In August 2018, the Company entered in an additional agreement with
a shareholder to purchase 200 exchangeable shares of ShipTime
common stock. The total shares exchanged in this transaction were
9,000 common shares and 62,200 preferred shares of the Company. The
discount on the repurchase of preferred stock was $1.87 per share
and has been recorded in accumulated deficit, and was added to the
net loss available to common shareholders. The repurchase of the
common shares was recorded at an allocated cost of $1.58 per
share.
Share-based Incentive Plans
During
the period ended March 31, 2018, the Board of Directors voted to
approve the 2018 Stock Option Plan which reserves 450,000
non-qualified stock options to be granted to employees. The Company
has three additional stock option plans that include both incentive
and non-qualified stock options to be granted to certain eligible
employees, non-employee directors, or consultants of the Company.

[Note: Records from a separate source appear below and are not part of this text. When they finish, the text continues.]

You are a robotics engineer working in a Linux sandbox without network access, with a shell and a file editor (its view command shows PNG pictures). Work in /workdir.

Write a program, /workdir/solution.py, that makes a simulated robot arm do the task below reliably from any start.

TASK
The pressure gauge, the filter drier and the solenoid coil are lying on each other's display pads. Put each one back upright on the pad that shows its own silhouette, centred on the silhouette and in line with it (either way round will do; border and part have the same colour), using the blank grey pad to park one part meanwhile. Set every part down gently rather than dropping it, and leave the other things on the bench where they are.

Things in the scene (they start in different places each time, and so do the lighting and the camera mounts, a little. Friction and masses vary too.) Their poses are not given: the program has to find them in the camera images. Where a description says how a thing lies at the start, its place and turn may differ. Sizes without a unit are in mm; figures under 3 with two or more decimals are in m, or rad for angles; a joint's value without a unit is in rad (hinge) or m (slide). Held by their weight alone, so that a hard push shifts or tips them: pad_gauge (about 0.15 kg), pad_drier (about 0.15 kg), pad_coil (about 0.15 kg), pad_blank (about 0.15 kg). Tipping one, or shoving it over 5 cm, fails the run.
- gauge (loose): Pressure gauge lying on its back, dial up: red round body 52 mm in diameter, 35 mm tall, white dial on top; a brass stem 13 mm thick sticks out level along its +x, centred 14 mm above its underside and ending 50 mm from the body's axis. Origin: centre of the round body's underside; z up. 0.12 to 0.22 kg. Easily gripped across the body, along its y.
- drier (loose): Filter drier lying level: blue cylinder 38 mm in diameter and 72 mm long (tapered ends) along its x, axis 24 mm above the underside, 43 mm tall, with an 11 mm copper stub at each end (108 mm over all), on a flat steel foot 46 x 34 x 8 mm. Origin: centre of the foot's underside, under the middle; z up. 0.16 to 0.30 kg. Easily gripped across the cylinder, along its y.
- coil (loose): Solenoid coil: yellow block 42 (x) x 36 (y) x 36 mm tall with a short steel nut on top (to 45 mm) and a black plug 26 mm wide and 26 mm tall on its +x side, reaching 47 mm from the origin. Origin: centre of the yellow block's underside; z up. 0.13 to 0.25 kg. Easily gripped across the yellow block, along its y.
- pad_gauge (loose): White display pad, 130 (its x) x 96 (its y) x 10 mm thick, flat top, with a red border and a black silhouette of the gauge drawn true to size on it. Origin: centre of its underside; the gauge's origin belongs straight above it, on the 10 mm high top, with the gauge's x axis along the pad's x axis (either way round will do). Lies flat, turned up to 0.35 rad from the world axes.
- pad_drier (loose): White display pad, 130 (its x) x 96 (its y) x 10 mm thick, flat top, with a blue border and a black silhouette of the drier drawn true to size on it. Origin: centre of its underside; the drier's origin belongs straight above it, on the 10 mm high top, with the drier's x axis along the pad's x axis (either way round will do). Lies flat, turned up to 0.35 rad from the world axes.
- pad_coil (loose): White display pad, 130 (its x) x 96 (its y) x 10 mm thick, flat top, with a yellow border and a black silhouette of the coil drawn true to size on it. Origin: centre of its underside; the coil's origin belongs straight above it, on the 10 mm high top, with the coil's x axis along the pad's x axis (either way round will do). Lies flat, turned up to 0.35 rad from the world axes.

The Company granted 183,700 stock options to employees and
consultants during the quarter ended March 31, 2018. The options
have vesting periods of immediately and over a two-year period,
they expire if not exercised within ten years from grant date, and
the exercise price is $4.10 per share. During the third quarter of
2018, the Board of Directors voted to approve Executive
Compensation by means of issuance of 193,584 preferred shares
valued at $257,468. As a result of the issuance, during the three
and nine month periods ended September 30, 2018 the Company
recorded share-based compensation expense of $297,384 and $716,833,
respectively. During the third quarter of 2018 there were 23,325
options that expired.
Note 7. Subsequent Events
The
Company has evaluated subsequent events through the filing date of
this Form 10-Q, and has determined that no subsequent events have
occurred that would require recognition in the condensed
consolidated financial statements or disclosure in the notes
thereto, other than as disclosed herein.